Purchase Funnels Fizzling?
Published April 3rd, 2006 in UX News, PlanningMarketers and planners like to think of the purchase process as a funnel where customers move from step one to step two in tidy fashion. The classic purchase funnel is “attention, interest, desire, action”. Marketers take advantage of that funnel by tailoring messages in advertising to speak to those mindsets. The idea being, if we’ve got their attention, let’s generate some interest. If the interest is there, let’s evoke some desire and incent action.
As Experience Planners for the web know, it’s not so tidy. Customers jump around from one mindset to another. In a recent Adotas article, Cathy Clift talks about a recent ComScore study where the consideration set of a customer looking to buy a product, increased from 4 to 5 or 6 vehicle models after doing generic keyword searches. That’s a huge “wow!” moment for me. This implies that a customer, who had 4 plasma television brands/models in minds before starting research on the internet, had 5 or 6 brands/models in mind after completing an initial pass at research using generic keywords like “plasma TV”.
Marketers should be clamouring for this type of data and insight. It’s implications are clear; brands need to be reaching out to customers even earlier in the consideration stage. For online marketers, this means taking a critical look at your search engine marketing and optimization programs.
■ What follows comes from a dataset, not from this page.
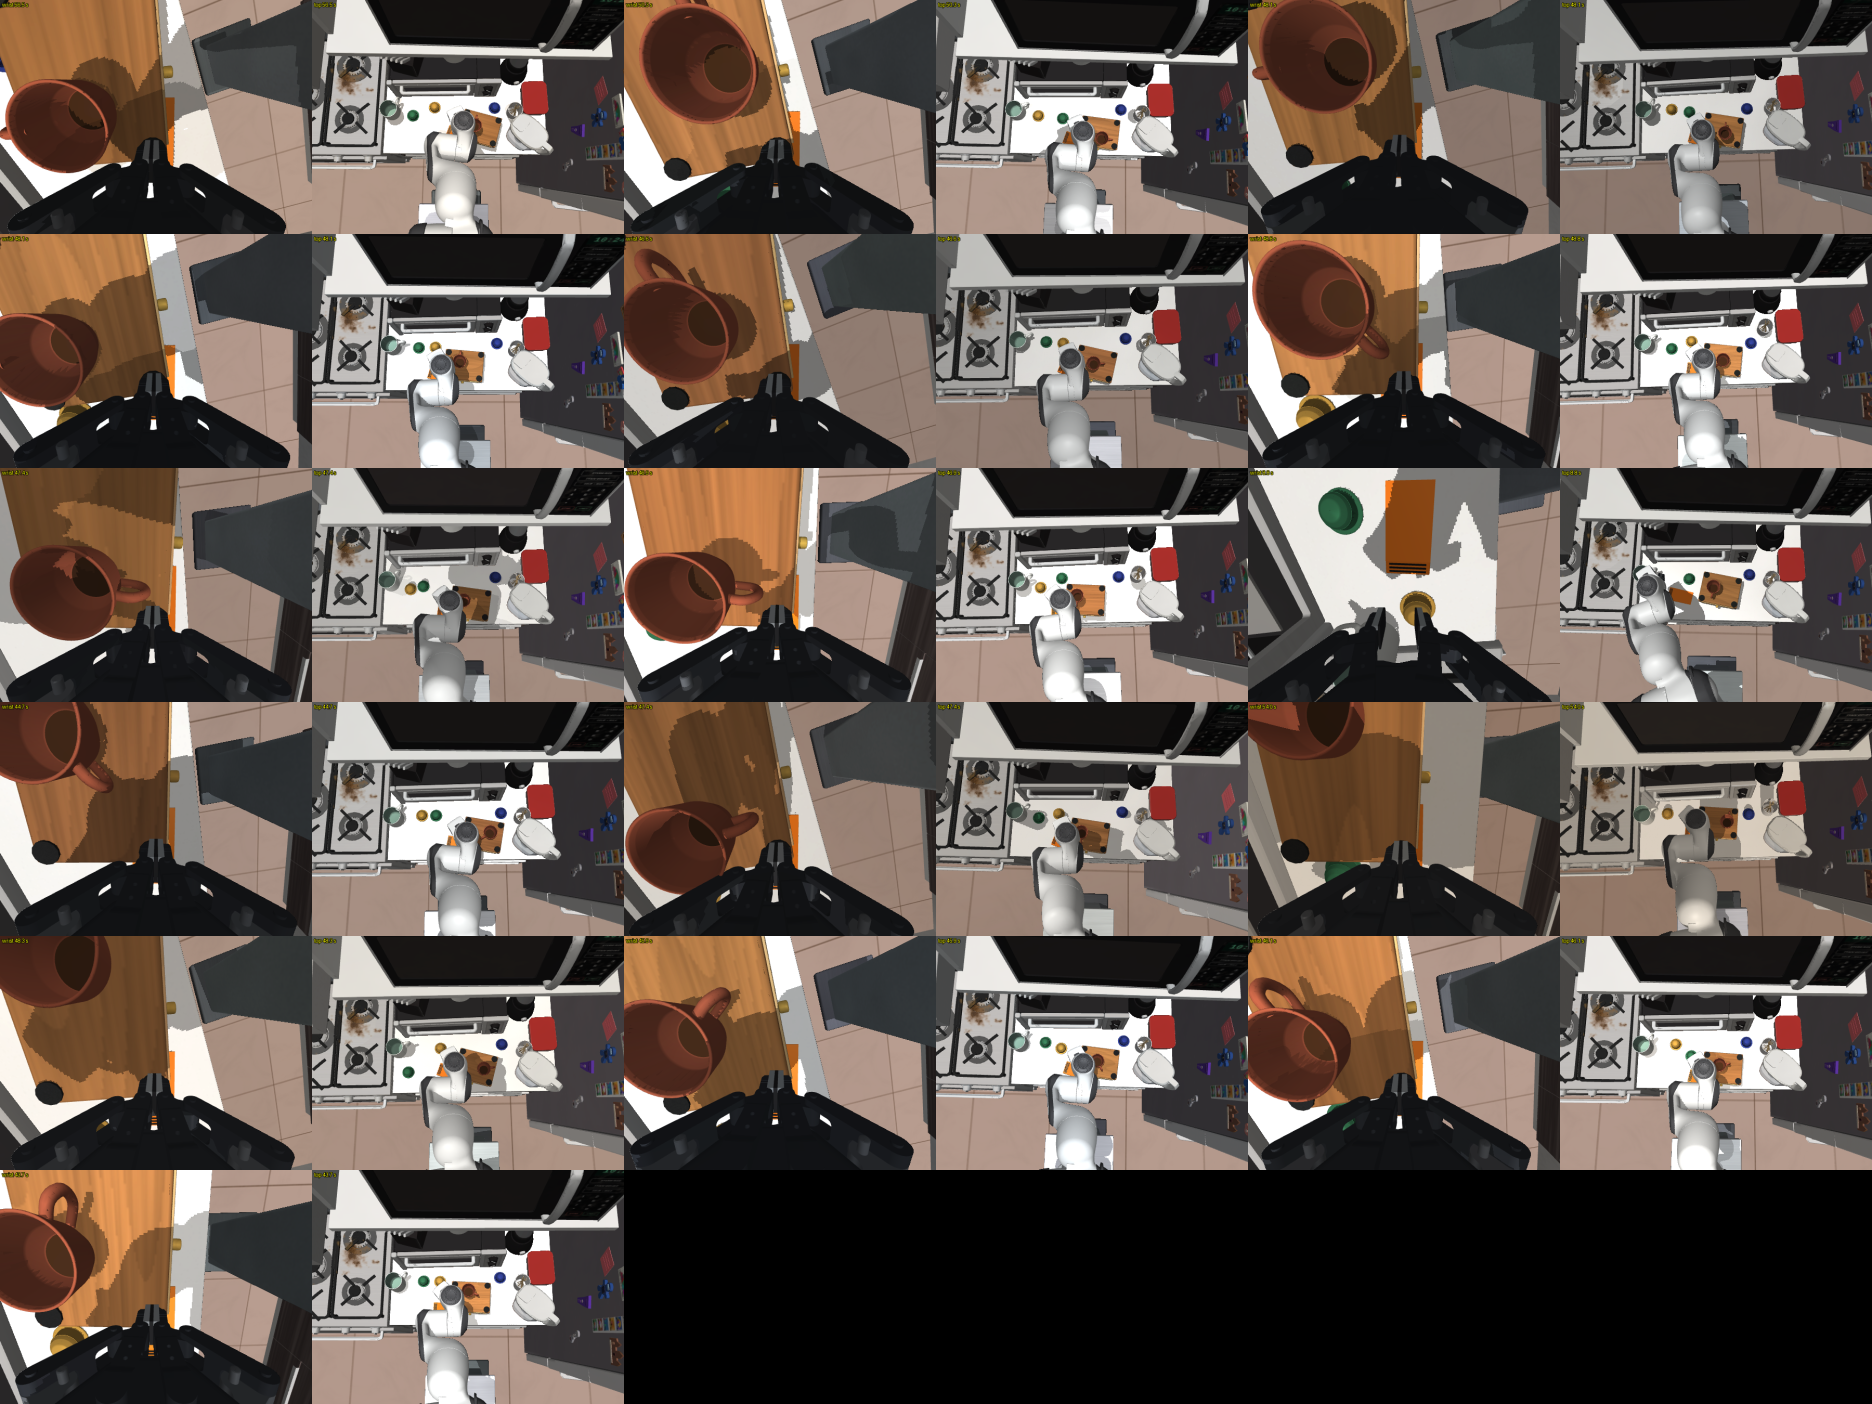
Another observation culled from Ms. Clift’s article is the increasing importance of word-of-mouth referrals. The insight here is don’t stop marketing to customers once they become owners. It’s so easy for stories of poor customer experiences to be cicrulated (see Jeff Jarvis’ experience with Dell or check out The Consumerist). As a result, the customer turned brand-advocate is more important than ever. Marketers; market to your owners and keep the brand experience postive and healthy. Your prospects are talking to them more than they will ever talk to you.